This post wasn’t planned, but I received many questions & comments following my last post. On Friday, I heard a pitch from a startup. I thought they would help me illustrate the themes I referred to in my previous post and another important theme I didn’t mention – focus! As you read, try to think about the thought process and taking this case study to a higher level.
In essence, the company is a Q&A platform similar to Yahoo Answers, Quora or JustAnswer.com. They have a sophisticated algorithm that mines and classifies questions, then forwards them to the relevant experts for answers. The company has been in beta for the last 9 months and has a talented team that includes AI and NLP experts, and a CEO who started a number of companies, some were more successful than others. The team is backed by a strong technical advisory board.
As they made their pitch, I noted 4 key assumptions:
- The need – Consumers are not satisfied with current Q&A solutions in terms of time and/or quality.
- The technology – They developed an algorithm that can accurately classify questions and match them to the right experts for a fast and accurate answer.
- GTM – Viral – The company claims that the service has a viral element and people would share with friends, leading to a >1 virality multiple.
- Monetization – Lead generation of products or services (e.g. books) sold by these experts.
Given these assumptions, I expected the team to validate at least 2 of the assumptions and present preliminary results in their presentation:
- Benchmarks with regard to the time and accuracy of current solutions. How big is the problem? A time for answer of 5 minutes with a 80% accuracy rate is very different than an answer time of 20 hours with 50% accuracy rate. As an investor, I want to make sure the team validates the problem and its magnitude.

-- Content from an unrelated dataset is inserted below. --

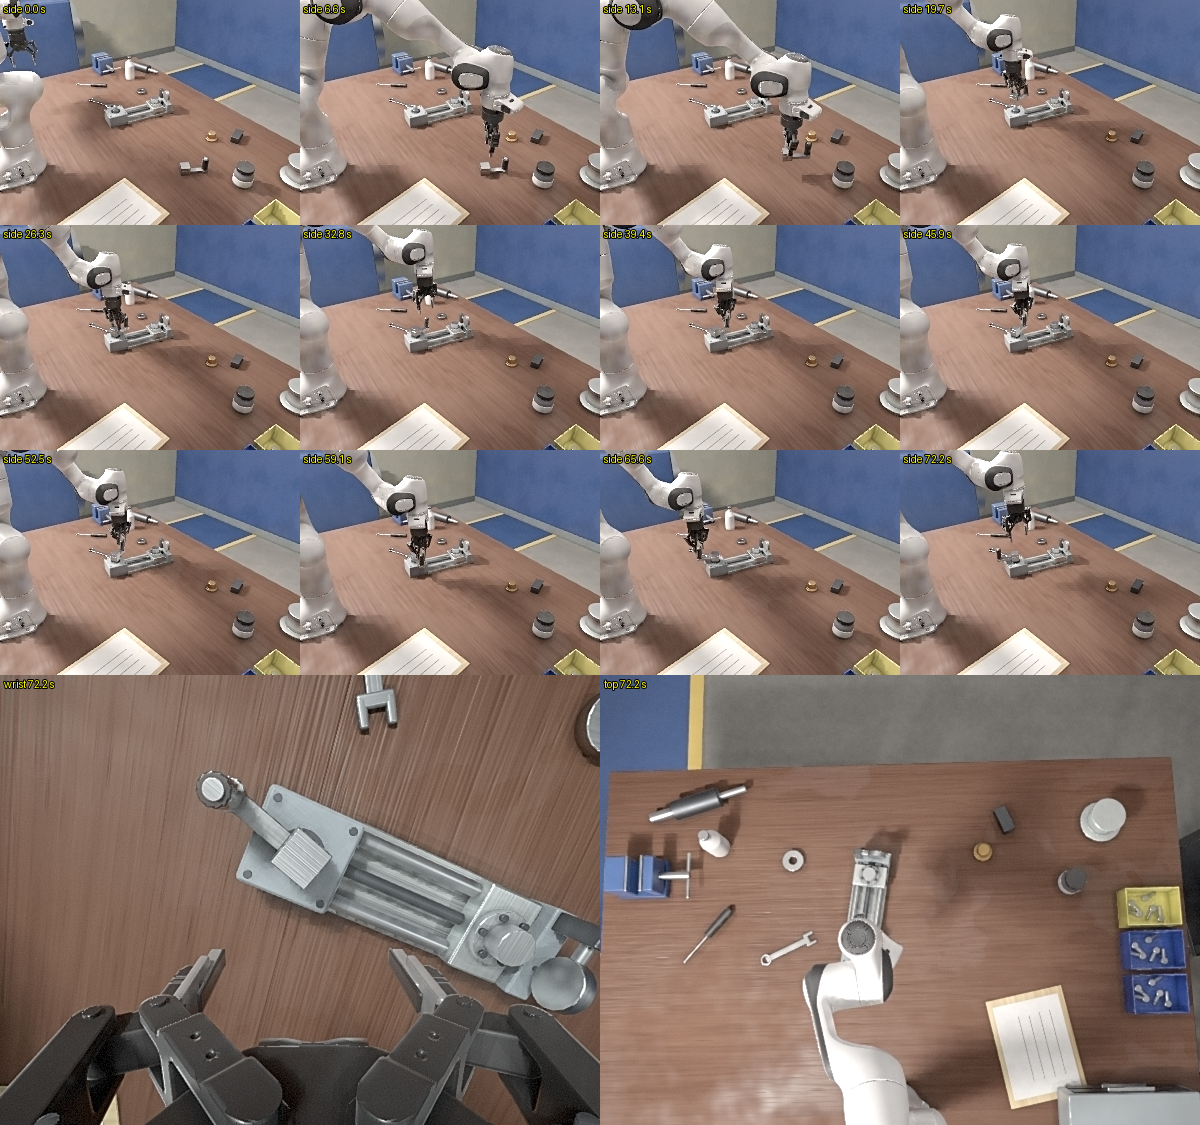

- Stats measuring current accuracy. Post a question on the platform and across some alternative solutions and compare time, accuracy, or even basic classification.
- The company’s entire GTM depends on its viral affect and yet not a single stat on that.
- How many affiliation links were clicked per answer (then add conversion rate and test your revenue assumptions). Is conversion rate high enough to justify a lead-gen based model vs. existing business models ?
The reason companies go beta is to test assumptions, get early benchmarks or key performance indicators, and improve KPIs as they move forward.
Nine months of work and learning and not a single data point on their pitch (~25 slides). Instead the company (with 1K users) discussed the use of funds to expand globally and enable other monetization methods. Before replicating growth into other countries you want to make sure you have the right formula in a single country. Instead of applying other monetization methods, focus on one and make sure you get this right (or change to another one if this one fails).
In summary, let’s step back for a second to convey two themes:
- Think through your major assumptions and make sure you prove/dis-prove them early on. Proving some of the assumptions reduces risk.
- Make sure you focus on what’s important. As a small team you can only address a small number of issues: A single market segment, a single monetization method, one or two distribution channels etc. Make sure you get them right before you take a stab at additional sectors, distribution channels etc. Loosing focus would reduce your learning curve and would be a warning sign to investors.